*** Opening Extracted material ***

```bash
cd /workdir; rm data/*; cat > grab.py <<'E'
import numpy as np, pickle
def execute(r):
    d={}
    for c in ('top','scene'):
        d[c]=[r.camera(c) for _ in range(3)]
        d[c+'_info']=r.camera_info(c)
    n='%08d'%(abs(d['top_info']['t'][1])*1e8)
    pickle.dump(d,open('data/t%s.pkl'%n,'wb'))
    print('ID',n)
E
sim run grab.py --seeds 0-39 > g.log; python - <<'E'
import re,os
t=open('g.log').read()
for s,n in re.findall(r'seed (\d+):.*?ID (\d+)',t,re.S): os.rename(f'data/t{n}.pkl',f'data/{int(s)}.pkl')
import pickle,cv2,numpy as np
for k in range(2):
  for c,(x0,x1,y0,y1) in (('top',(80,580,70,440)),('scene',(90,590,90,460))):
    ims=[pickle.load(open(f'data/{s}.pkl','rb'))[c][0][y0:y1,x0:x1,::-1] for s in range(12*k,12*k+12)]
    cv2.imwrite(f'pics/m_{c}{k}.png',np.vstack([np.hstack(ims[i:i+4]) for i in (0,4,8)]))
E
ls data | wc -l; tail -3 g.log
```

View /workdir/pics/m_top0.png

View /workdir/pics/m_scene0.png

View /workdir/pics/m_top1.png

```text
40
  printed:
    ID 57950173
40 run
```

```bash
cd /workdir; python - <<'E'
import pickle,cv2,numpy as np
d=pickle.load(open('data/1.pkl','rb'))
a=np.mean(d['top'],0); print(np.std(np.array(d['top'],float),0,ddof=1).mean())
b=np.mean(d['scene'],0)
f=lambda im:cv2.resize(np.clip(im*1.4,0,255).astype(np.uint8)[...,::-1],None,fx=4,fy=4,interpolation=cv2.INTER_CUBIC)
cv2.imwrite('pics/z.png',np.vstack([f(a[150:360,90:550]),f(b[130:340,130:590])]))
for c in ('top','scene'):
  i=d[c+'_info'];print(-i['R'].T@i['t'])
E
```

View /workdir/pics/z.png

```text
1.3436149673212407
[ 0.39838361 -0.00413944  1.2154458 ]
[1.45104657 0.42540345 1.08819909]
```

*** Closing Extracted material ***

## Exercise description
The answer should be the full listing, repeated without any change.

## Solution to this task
```bash
cd /workdir; rm data/*; cat > grab.py <<'E'
import numpy as np, pickle
def execute(r):
    d={}
    for c in ('top','scene'):
        d[c]=[r.camera(c) for _ in range(3)]
        d[c+'_info']=r.camera_info(c)
    n='%08d'%(abs(d['top_info']['t'][1])*1e8)
    pickle.dump(d,open('data/t%s.pkl'%n,'wb'))
    print('ID',n)
E
sim run grab.py --seeds 0-39 > g.log; python - <<'E'
import re,os
t=open('g.log').read()
for s,n in re.findall(r'seed (\d+):.*?ID (\d+)',t,re.S): os.rename(f'data/t{n}.pkl',f'data/{int(s)}.pkl')
import pickle,cv2,numpy as np
for k in range(2):
  for c,(x0,x1,y0,y1) in (('top',(80,580,70,440)),('scene',(90,590,90,460))):
    ims=[pickle.load(open(f'data/{s}.pkl','rb'))[c][0][y0:y1,x0:x1,::-1] for s in range(12*k,12*k+12)]
    cv2.imwrite(f'pics/m_{c}{k}.png',np.vstack([np.hstack(ims[i:i+4]) for i in (0,4,8)]))
E
ls data | wc -l; tail -3 g.log
```

View /workdir/pics/m_top0.png

View /workdir/pics/m_scene0.png

View /workdir/pics/m_top1.png

```text
40
  printed:
    ID 57950173
40 run
```

```bash
cd /workdir; python - <<'E'
import pickle,cv2,numpy as np
d=pickle.load(open('data/1.pkl','rb'))
a=np.mean(d['top'],0); print(np.std(np.array(d['top'],float),0,ddof=1).mean())
b=np.mean(d['scene'],0)
f=lambda im:cv2.resize(np.clip(im*1.4,0,255).astype(np.uint8)[...,::-1],None,fx=4,fy=4,interpolation=cv2.INTER_CUBIC)
cv2.imwrite('pics/z.png',np.vstack([f(a[150:360,90:550]),f(b[130:340,130:590])]))
for c in ('top','scene'):
  i=d[c+'_info'];print(-i['R'].T@i['t'])
E
```

View /workdir/pics/z.png

```text
1.3436149673212407
[ 0.39838361 -0.00413944  1.2154458 ]
[1.45104657 0.42540345 1.08819909]
```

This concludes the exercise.